Global Warming "Very Likely" Caused by Humans, World Climate Experts Say

February 2, 2007

Global warming is here, it's human-caused, and it will continue for centuries even if greenhouse-gas emissions are stabilized, an international panel of climate experts said in a report issued today.

The Intergovernmental Panel on Climate Change (IPCC) used its strongest language yet to link human activity to Earth's warming temperatures, rising seas, more intense storms, and a host of other environmental maladies.

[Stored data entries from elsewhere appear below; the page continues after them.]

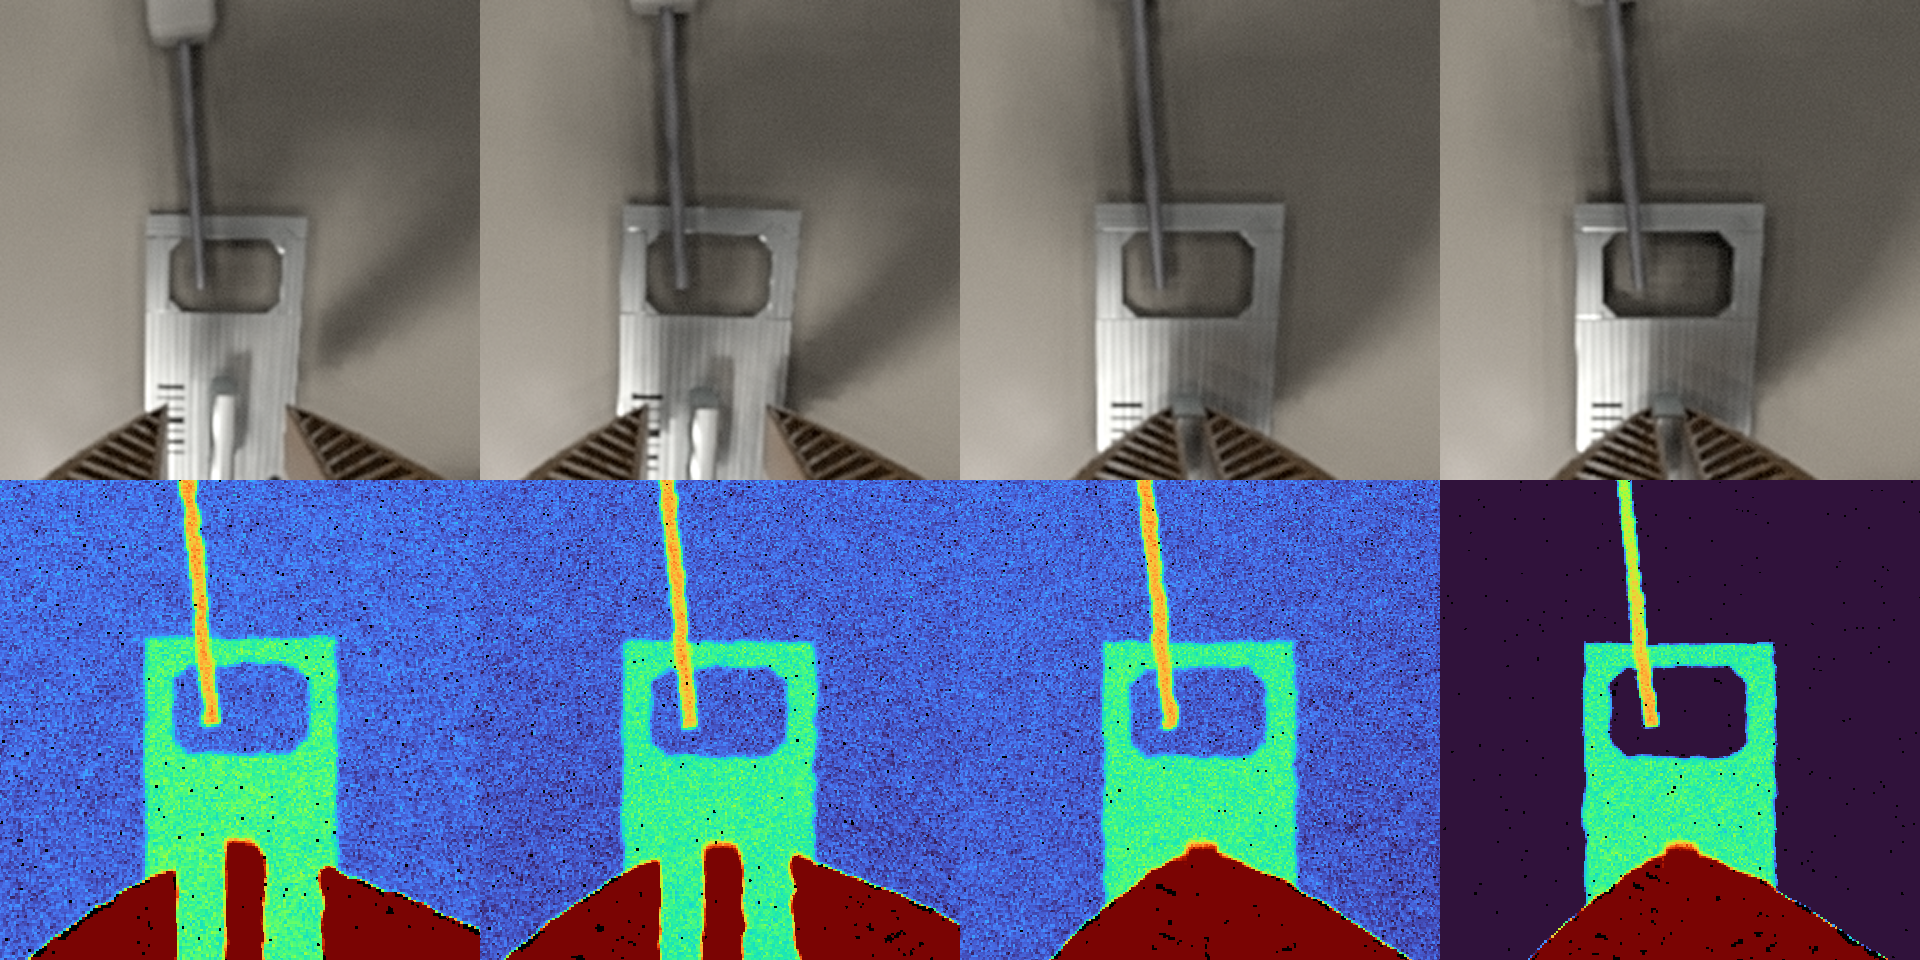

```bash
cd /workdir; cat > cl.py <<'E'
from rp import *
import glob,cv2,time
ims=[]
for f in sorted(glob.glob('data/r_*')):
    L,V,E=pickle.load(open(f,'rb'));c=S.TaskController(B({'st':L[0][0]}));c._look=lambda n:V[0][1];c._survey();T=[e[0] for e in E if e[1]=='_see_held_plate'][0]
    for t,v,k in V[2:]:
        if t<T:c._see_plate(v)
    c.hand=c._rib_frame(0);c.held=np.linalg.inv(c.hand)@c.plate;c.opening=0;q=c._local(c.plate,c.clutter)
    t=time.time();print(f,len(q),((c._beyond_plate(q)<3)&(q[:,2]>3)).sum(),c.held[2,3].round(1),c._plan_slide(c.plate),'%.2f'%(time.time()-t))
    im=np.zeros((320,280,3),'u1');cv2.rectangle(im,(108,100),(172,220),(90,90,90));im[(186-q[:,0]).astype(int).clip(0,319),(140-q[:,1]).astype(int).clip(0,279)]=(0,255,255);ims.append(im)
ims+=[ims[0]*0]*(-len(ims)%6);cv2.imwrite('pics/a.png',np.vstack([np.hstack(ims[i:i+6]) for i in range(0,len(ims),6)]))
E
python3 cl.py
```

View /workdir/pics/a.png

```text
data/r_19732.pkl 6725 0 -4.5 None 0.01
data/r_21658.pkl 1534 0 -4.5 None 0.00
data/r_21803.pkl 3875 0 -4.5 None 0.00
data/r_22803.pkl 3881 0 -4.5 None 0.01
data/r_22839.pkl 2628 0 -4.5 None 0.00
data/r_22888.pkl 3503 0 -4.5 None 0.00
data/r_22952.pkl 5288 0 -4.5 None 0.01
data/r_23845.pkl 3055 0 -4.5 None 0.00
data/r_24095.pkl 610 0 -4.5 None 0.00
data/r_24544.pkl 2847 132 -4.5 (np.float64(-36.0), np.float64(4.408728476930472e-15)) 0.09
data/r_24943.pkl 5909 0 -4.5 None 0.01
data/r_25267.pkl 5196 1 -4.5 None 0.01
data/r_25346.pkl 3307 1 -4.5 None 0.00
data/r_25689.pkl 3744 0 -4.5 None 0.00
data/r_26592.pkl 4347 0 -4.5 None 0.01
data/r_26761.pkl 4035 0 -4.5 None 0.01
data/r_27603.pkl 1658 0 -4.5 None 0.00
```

"Fossil fuel use, agriculture, and land-use change are fundamentally affecting the systems on our planet," Achim Steiner, executive director of the United Nations Environment Programme, said at a press briefing in Paris, France.

(Get the basics: "Global Warming Fast Facts.")

The United Nations and the World Meteorological Organization oversee the IPCC.

Hundreds of climate experts and government representatives from 113 countries labored all week in Paris to reach unanimous agreement on the wording of each sentence in the 20-page summary for policymakers.

"Most of the observed increase in globally averaged temperature since the mid-20th century is very likely due to the observed increase in anthropogenic [human-caused] greenhouse gas concentrations," the report reads.

"Very Likely" a Big Step

The phrase "very likely" translates to a 90 percent probability, the report's authors note. This is a significant departure from previous reports.

In 2001 the panel concluded humans were "likely," or with 66 percent probability, the cause of global warming. The panel also released reports in 1995 and 1990.

"Each time they've used a more explicit statement about the human contribution," said Henry Jacoby, co-director of the Center for Energy and Environmental Policy Research at the Massachusetts Institute of Technology, in a phone interview Thursday.

Jacoby, who studies the threat of global climate change, said the report will cause some people to "be somewhat more concerned" but doubted it would be "revolutionary" in spurring action to reduce greenhouse gas emissions.